Pullikuth Ashok, McKinnon Evangeline, Schaeffer Hans-Joerg, Catling Andrew D
Department of Pharmacology, Louisiana State University Health Sciences Center, 1901 Perdido Street, New Orleans, LA 70112, USA.
Mol Cell Biol. 2005 Jun;25(12):5119-33. doi: 10.1128/MCB.25.12.5119-5133.2005.
How the extracellular signal-regulated kinase (ERK) cascade regulates diverse cellular functions, including cell proliferation, survival, and motility, in a context-dependent manner remains poorly understood.
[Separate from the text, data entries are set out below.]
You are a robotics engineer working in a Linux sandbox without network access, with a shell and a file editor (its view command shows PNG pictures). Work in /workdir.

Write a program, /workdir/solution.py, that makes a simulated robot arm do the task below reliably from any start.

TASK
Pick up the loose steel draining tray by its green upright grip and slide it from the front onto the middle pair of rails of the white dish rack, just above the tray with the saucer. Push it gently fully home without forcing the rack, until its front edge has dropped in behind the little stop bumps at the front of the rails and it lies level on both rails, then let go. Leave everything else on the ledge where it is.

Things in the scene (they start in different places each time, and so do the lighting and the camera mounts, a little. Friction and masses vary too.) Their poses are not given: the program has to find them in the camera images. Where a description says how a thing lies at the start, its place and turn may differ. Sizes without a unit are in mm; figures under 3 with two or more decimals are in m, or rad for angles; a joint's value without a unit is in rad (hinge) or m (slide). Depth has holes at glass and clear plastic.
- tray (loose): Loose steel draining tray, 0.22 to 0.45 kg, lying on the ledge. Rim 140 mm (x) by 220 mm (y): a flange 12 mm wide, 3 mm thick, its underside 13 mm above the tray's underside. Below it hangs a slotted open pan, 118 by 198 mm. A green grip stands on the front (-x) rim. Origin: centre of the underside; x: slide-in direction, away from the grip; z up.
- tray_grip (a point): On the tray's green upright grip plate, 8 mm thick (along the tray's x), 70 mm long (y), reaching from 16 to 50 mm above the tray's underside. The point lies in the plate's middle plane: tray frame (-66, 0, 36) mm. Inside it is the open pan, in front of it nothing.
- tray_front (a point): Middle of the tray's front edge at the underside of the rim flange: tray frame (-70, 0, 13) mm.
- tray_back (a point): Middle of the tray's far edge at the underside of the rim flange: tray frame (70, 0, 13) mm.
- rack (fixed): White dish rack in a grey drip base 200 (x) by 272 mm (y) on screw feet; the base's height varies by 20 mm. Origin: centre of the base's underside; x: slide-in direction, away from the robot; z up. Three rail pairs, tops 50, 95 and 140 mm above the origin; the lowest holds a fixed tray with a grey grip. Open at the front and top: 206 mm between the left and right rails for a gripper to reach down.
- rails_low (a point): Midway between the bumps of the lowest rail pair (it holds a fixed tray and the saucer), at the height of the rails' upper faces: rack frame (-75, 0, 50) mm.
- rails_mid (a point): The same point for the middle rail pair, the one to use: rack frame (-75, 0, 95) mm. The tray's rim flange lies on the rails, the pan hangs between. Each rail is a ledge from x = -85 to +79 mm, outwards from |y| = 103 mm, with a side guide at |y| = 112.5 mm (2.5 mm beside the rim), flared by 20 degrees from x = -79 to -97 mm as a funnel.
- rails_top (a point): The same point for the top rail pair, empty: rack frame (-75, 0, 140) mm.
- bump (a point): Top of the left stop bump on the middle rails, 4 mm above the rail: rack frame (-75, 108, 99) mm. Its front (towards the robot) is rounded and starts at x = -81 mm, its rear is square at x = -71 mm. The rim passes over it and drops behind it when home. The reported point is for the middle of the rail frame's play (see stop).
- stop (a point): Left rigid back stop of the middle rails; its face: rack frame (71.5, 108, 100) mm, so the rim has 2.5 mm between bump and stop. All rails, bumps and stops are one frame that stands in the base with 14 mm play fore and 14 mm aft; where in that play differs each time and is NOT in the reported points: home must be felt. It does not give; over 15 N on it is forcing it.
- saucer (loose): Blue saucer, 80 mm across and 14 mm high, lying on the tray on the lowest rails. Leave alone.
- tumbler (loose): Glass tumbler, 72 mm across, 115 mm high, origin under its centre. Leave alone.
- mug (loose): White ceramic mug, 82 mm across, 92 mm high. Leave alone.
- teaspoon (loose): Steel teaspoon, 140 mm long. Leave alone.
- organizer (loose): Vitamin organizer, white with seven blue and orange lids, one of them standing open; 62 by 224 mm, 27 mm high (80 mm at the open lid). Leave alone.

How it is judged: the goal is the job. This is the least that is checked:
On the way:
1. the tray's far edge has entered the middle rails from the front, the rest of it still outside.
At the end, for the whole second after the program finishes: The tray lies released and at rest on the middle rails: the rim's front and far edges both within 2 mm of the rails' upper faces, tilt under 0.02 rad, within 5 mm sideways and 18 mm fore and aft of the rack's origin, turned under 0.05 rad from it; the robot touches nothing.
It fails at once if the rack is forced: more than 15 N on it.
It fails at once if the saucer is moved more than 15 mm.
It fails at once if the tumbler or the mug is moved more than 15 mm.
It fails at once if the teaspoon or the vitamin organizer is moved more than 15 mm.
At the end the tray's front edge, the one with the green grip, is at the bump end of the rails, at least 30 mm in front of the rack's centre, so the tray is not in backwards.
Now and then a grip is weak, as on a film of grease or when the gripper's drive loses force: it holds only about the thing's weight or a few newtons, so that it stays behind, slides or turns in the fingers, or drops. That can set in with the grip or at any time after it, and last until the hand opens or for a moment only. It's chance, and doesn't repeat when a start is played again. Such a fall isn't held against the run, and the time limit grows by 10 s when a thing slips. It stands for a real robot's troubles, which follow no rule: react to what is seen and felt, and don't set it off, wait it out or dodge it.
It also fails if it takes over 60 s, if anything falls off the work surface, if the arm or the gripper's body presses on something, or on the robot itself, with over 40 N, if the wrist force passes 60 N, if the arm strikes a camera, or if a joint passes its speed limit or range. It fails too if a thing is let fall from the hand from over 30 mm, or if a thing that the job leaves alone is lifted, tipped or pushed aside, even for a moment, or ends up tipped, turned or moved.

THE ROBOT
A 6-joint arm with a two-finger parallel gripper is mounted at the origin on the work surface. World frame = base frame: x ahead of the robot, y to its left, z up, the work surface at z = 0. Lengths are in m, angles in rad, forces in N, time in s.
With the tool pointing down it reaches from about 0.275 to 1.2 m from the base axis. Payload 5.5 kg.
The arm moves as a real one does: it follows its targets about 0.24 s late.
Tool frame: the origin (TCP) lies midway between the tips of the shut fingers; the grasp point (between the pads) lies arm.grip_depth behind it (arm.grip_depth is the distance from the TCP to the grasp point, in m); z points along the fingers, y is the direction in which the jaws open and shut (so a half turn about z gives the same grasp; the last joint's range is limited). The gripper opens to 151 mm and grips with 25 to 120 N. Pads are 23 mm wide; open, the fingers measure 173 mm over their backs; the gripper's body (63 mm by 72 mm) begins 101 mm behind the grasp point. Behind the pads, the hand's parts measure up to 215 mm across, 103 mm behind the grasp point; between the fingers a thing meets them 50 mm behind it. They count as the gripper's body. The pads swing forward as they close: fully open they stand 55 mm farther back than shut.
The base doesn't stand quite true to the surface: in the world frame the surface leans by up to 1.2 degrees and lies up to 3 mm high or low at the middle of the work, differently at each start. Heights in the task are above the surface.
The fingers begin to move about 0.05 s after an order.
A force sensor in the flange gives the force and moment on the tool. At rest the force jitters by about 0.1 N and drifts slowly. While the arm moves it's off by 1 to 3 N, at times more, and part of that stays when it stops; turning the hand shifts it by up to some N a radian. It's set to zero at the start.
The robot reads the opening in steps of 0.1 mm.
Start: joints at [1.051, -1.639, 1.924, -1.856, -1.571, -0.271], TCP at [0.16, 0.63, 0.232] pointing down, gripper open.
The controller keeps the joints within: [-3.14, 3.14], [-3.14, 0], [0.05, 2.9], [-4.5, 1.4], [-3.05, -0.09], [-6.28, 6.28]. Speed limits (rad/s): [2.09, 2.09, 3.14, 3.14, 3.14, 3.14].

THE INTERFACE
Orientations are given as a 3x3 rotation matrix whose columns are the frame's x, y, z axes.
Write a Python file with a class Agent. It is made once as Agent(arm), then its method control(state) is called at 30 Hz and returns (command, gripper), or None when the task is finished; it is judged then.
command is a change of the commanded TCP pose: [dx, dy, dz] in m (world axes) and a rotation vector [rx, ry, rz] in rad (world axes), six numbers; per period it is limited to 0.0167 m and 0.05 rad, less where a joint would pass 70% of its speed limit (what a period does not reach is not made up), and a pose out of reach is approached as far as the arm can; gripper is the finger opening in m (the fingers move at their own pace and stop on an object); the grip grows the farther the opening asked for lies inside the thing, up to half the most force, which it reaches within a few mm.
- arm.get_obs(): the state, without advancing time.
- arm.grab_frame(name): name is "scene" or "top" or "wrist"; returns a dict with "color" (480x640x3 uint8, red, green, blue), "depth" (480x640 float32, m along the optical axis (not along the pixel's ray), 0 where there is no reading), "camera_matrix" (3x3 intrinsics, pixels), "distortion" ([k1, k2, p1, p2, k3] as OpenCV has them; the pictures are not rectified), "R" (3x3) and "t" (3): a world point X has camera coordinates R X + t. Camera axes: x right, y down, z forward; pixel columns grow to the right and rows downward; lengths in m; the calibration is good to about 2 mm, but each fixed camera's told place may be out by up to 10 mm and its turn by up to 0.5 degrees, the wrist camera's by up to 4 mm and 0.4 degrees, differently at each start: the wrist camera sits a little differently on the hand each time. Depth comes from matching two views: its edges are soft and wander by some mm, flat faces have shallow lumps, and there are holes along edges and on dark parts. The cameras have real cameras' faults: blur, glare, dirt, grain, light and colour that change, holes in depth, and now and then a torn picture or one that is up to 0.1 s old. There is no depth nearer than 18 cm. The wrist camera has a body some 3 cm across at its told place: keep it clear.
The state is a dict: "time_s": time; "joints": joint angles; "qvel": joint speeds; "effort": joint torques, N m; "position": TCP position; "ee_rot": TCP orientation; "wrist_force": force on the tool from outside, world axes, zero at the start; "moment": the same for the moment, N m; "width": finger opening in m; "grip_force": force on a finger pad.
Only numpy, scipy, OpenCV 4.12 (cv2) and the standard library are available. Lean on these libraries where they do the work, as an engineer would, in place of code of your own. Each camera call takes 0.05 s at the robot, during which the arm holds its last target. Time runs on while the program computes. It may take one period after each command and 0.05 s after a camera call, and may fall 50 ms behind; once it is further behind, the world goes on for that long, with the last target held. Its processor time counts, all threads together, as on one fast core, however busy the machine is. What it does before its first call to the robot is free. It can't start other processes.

Compelling evidence indicates that scaffolding molecules function in yeast to channel specific signals through common components to appropriate targets. Although a number of putative ERK scaffolding proteins have been identified in mammalian systems, none has been linked to a specific biological response. Here we show that the putative scaffold protein MEK partner 1 (MP1) and its partner p14 regulate PAK1-dependent ERK activation during adhesion and cell spreading but are not required for ERK activation by platelet-derived growth factor. MP1 associates with active but not inactive PAK1 and controls PAK1 phosphorylation of MEK1. Our data further show that MP1, p14, and MEK1 serve to inhibit Rho/Rho kinase functions necessary for the turnover of adhesion structures and cell spreading and reveal a signal-channeling function for a MEK1/ERK scaffold in orchestrating cytoskeletal rearrangements important for cell motility.
细胞外信号调节激酶(ERK)级联反应如何以上下文依赖的方式调节多种细胞功能,包括细胞增殖、存活和运动,目前仍知之甚少。有力的证据表明,支架分子在酵母中发挥作用,通过共同的组分将特定信号导向合适的靶点。尽管在哺乳动物系统中已鉴定出许多假定的ERK支架蛋白,但尚无一种与特定的生物学反应相关联。在此,我们表明,假定的支架蛋白MEK伴侣1(MP1)及其伴侣p14在黏附及细胞铺展过程中调节PAK1依赖性ERK激活,但血小板衍生生长因子激活ERK则不需要它们。MP1与活性而非非活性PAK1结合,并控制MEK1的PAK1磷酸化。我们的数据进一步表明,MP1、p14和MEK1可抑制黏附结构周转及细胞铺展所需的Rho/Rho激酶功能,并揭示了MEK1/ERK支架在协调对细胞运动至关重要的细胞骨架重排中的信号传导功能。